Renata Mizrahi está de volta com mais uma incursão dramatúrgica sobre o complexo universo das relações humanas. Outra vez reunem-se, amigos ou amantes, a partir de um determinado fluxo ou de chegada , no prólogo, ou de partida, no epílogo.
Assim foi na bem urdida trama de Os Sapos no companherísmo do encontro numa casa praiana, como nos parentes juntando-se para uma comemoração judaica em Silêncio ou o acaso que aproxima, num bar, um artista cego e um carente pai de família, em Galápagos. E, agora em War, dois casais em visita a outro casal, para o compartilhamento passageiro de seus destinos.
Em todas estas instâncias há um combinado, coincidente ou proposital vir/partir , de uma inicial calma emotiva à transmutação em detonadora e inesperada reação, no transcurso frontal corpo a corpo.
E é, aí, evidente a crescente maturidade textual da autora, no seu singular trajeto teatral. Sem deixar , em nenhum momento, se deixar apenas levar pelo sequencial encadeamento trivial, pois sua linguagem tem uma natural autenticidade , ora entre o tom confessional, na exteriorização do pensar interior, ora na expositiva gestualização do mais óbvio cotidiano.
Usando como pretexto uma partida , entre casais, do conhecido jogo War, André ( Ricardo Gonçalves) e Marília (Natasha Corbelino) promovem um "open house" de seu apartamento , recebendo Gustavo( Fabrício Polido) e Roberta( Verônica Reis), além de Sérgio (Camilo Pellegrini) e Laura ( Clara Santhana) .
Enquanto aguarda os convidados, o casal anfitrião lamenta o que se tornou para eles uma frustração, a troca da agitada zona sul carioca pelo isolamento de um distanciada morada.
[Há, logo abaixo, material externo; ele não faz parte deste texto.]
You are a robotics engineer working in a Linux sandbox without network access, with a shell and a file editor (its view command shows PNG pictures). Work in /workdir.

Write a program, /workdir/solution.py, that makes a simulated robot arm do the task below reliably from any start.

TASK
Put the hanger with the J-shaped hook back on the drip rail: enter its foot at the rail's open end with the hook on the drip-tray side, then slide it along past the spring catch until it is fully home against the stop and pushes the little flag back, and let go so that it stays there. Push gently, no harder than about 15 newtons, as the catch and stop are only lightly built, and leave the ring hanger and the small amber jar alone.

O tom maior de amargura se evidencia nas queixas de André ao ver seu sonho criador, como roteirista cinematográfico ,ser anulado diante do tédio . Capaz de refletir-se, ainda, na incapacidade de um sólido embate amoroso com Marília.
Por outro lado, Gustavo e Roberta mantem as falsas aparências de um casal na inconstância de quem apenas mora junto ,sem quaisquer derivações afetivas. Completando-se o grupo com a inusitada novidade de Sérgio , convicto solteiro,amarrado ,de vez, à recém namorada Laura.
E , assim, o jogo de invasão e conquista militarista propugnado pelo tabuleiro de War, se transmuta numa disputa de poder egocêntrica, capaz de gerar uma torrente de paixões ácidas , conectando-se apenas numa tessitura de orgulho e fracasso, ironia e mágoa, entre verdades e mentiras.
O alcance climático, humorado mas de pesada carga, é acentuado pela pontual exacerbação do comando de Diego Molina, onde é visível o desmoronamento físico da arquitetura cênica ,em dúplice concepção com Lorena Lima. Mesmo com o uso de elementos referenciais dos anos 80 ( LPs , uma trilha roqueira de ecos nostálgicos (Renata Mizhari), a ausência de celulares),há um claro traçado de atemporalidade nos figurinos ( Patricia Muniz), sob as luzes vazadas de Anderson Ratto.
A sincronicidade do elenco , embora favorecendo mais um ou outro personagem como os desafetos de irônica mordacidade de Verônica Reis ou a impulsividade gestual de Clara Santhana , completa um quadro , referenciado pelo popular jogo, de desequilibrado front de guerra, na qual todos atuam numa milícia coletiva,mas onde cada um só é solidário enquanto o próximo lhe for útil .
Retificado com um vitorioso lance inventivo de dados que ,enfim, reafirma a potencialidade desta já icônica representante da nova dramaturgia brasileira.
Retificado com um vitorioso lance inventivo de dados que ,enfim, reafirma a potencialidade desta já icônica representante da nova dramaturgia brasileira.